Accordingly, the present invention conforms to the legal requirements owing to its novelty, nonobviousness, and utility. However, the foregoing description is only embodiments of the present invention, not used to limit the scope and range of the present invention. Those equivalent changes or modifications made according to the shape, structure, feature, or spirit described in the claims of the present invention are included in the appended claims of the present invention.

Claims

What is claimed is:

1. A fabrication method for casting graphene quantum dots on light-emitting diodes, comprising steps of:

mixing uniformly a graphene and an ethanol to give a sample; fixing the sample on a rotating platform and starting rotating; and illuminating the sample using a laser ablation;

centrifugally purifying the sample; and filtering the purified sample using a plurality of molecular filters to give a graphene quantum dots solution; and

casting the graphene quantum dots solution on a light-emitting surface of a light-emitting diode using a drop casting method; standing still for evaporating the ethanol; and forming a graphene-quantum-dot-cast layer on the light-emitting surface of the light-emitting diode.

2. The fabrication method for casting graphene quantum dots on light-emitting diodes of claim 1, wherein the laser ablation adopts an optical parametric oscillator pulsed laser with a wavelength of 415 nm and the energy of 48 mJ illuminating on the graphene and the ethanol for 5 minutes.

3. The fabrication method for casting graphene quantum dots on light-emitting diodes of claim 2, wherein the graphene and the ethanol are placed on the rotating platform with a spinning rate of 80 rpm and illuminated for 5 minutes by pulsed laser.

4. The fabrication method for casting graphene quantum dots on light-emitting diodes of claim 1, wherein the spinning rate is 6000 rpm in the step of centrifugal purification.

5. The fabrication method for casting graphene quantum dots on light-emitting diodes of claim 1, wherein the hole diameter of the plurality molecular filters is 0.22 μm.

6. The fabrication method for casting graphene quantum dots on light-emitting diodes of claim 1, wherein the size of the graphene quantum dots is 3.5 nm.

7. The fabrication method for casting graphene quantum dots on light-emitting diodes of claim 1, wherein the light-emitting diode is a nitride semiconductor light-emitting diode.

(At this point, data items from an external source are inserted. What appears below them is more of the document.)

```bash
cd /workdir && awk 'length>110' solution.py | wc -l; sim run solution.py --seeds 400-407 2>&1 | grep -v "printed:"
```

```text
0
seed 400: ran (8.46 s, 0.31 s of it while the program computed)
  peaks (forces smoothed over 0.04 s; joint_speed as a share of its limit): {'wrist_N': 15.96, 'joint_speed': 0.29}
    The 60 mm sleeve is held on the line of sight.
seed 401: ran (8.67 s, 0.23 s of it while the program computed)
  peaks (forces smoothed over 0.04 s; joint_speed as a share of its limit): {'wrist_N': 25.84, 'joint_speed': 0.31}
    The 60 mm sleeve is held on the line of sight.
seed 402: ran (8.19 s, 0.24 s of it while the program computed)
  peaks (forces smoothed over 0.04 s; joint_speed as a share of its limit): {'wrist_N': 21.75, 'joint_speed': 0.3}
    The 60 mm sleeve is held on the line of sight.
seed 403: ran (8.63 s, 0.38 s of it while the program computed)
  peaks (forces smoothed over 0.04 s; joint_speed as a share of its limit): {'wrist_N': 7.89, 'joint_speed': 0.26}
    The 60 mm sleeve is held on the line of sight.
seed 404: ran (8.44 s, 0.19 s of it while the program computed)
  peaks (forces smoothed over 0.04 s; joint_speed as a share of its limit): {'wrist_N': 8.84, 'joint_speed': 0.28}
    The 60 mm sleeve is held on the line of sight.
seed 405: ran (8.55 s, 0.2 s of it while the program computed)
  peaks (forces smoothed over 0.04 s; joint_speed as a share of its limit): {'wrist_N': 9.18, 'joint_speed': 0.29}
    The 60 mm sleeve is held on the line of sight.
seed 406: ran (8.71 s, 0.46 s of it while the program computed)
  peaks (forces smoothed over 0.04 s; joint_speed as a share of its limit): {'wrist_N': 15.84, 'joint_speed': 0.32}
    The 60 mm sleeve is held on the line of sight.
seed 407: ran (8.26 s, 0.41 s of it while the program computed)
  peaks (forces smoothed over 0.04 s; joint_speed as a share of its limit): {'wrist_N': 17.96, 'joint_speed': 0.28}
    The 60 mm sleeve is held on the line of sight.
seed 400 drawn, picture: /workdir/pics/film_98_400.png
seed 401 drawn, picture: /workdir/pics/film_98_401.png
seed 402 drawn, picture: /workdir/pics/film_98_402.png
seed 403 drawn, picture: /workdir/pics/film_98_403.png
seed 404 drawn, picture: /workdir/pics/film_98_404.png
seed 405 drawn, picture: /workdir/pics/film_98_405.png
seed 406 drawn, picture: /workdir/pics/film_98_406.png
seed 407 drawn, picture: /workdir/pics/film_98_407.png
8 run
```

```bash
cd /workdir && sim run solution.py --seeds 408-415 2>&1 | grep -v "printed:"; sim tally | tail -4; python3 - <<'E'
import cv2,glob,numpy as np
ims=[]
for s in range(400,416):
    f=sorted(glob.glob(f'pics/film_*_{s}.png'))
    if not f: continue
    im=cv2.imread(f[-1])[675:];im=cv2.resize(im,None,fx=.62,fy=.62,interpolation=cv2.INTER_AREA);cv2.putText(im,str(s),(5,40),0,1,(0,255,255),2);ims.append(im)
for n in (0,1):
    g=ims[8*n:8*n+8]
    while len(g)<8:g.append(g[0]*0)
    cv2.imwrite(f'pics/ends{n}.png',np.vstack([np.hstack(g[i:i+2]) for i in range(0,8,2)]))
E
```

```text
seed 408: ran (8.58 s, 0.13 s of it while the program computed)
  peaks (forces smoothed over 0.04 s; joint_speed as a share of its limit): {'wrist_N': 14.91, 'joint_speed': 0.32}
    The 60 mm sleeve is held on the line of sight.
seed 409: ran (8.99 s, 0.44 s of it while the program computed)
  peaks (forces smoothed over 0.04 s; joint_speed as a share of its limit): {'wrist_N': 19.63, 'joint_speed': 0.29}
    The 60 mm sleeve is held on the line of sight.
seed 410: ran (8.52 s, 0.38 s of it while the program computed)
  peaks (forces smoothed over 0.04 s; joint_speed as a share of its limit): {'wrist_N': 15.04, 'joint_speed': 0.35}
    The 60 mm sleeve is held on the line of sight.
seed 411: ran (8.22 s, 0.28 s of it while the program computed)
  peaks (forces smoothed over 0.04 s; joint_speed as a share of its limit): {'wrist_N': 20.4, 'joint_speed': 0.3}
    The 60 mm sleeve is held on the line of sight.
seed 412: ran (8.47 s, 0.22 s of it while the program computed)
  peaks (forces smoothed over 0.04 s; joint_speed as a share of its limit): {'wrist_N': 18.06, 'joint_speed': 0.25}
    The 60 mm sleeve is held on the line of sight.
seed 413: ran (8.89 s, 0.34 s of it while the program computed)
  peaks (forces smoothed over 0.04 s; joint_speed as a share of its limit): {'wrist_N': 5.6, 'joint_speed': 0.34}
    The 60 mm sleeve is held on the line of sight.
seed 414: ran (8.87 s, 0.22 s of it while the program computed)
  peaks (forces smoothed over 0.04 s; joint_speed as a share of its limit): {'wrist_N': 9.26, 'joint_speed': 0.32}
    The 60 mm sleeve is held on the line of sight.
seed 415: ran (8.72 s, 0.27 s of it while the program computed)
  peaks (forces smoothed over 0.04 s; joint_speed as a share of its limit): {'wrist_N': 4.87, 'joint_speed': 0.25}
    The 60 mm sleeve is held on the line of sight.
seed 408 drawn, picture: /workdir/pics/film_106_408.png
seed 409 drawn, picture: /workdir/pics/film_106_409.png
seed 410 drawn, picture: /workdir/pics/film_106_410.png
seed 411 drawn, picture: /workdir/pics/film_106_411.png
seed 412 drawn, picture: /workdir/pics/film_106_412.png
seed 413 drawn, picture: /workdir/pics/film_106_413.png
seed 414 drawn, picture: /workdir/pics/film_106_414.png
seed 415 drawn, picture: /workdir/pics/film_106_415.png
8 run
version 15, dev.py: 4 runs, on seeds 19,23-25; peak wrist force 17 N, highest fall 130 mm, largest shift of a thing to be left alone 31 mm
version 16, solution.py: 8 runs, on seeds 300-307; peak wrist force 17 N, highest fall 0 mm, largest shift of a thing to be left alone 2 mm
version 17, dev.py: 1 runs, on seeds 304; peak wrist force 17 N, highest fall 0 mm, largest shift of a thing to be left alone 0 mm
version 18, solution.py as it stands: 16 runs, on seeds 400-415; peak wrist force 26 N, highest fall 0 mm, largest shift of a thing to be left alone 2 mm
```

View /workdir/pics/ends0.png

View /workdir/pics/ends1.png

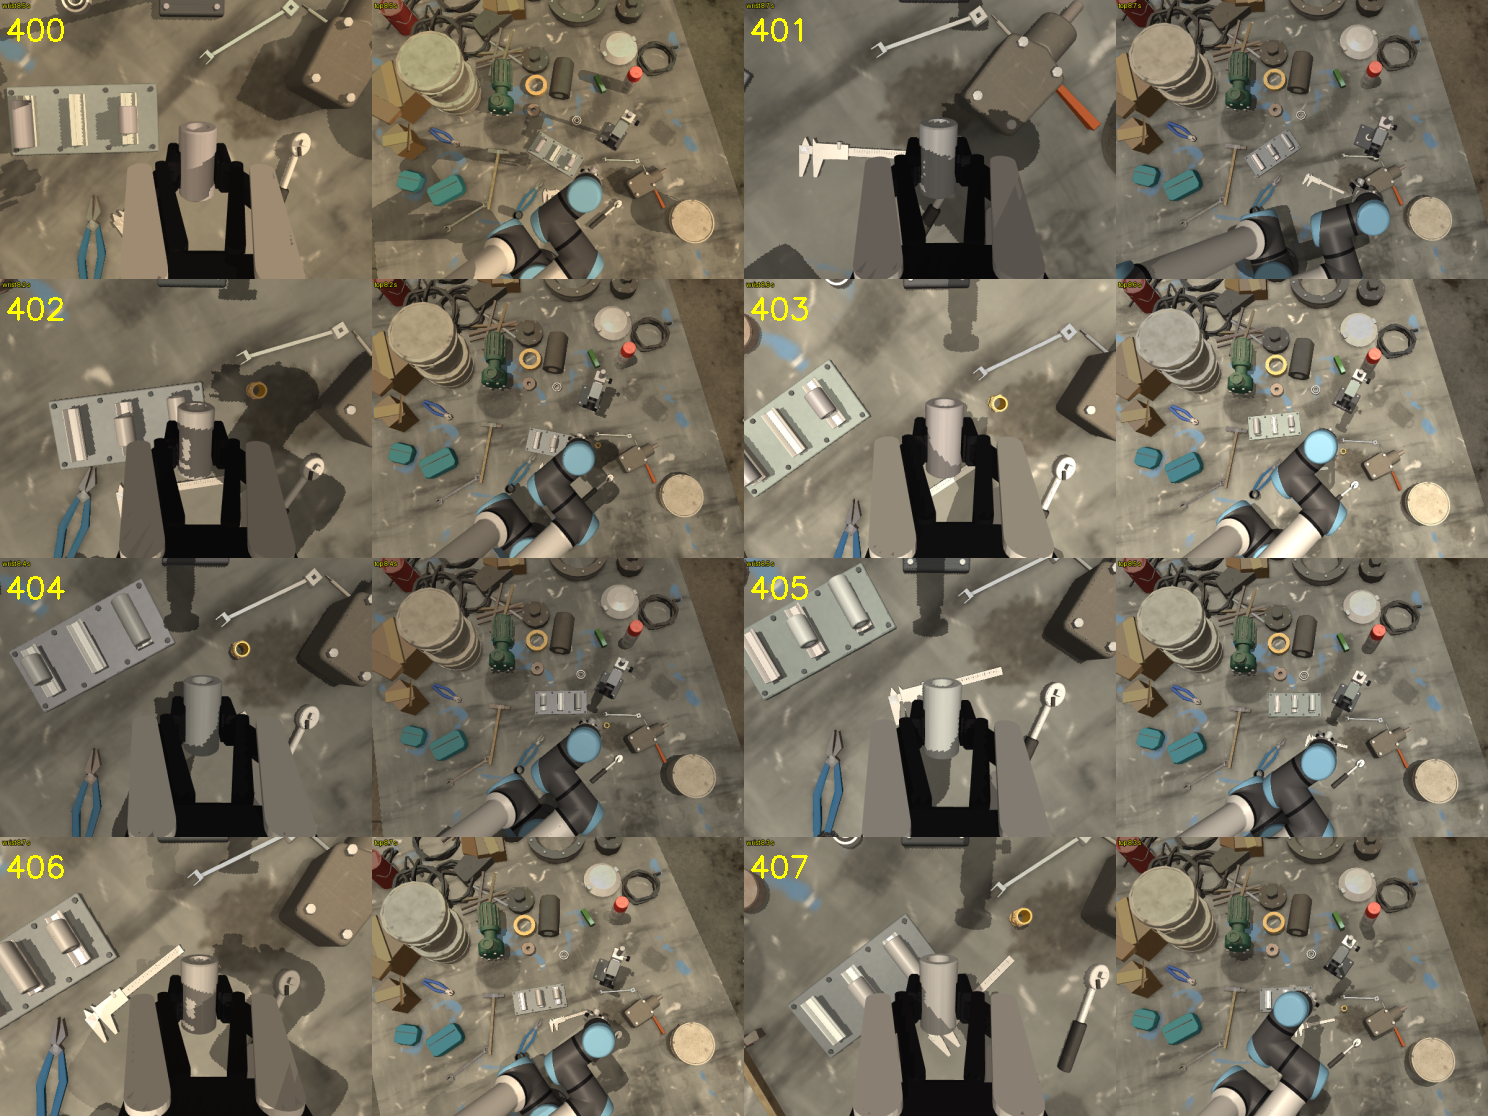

8. A structure of light-emitting diode having graphene quantum dots, wherein a light-emitting surface of a light-emitting diode include a graphene-quantum-dot-cast layer.

9. The structure of light-emitting diode having graphene quantum dots of claim 8, wherein the light-emitting diode is a nitride semiconductor light-emitting diode.

10. The structure of light-emitting diode having graphene quantum dots of claim 8, wherein the size of the graphene quantum dots is 3.5 nm.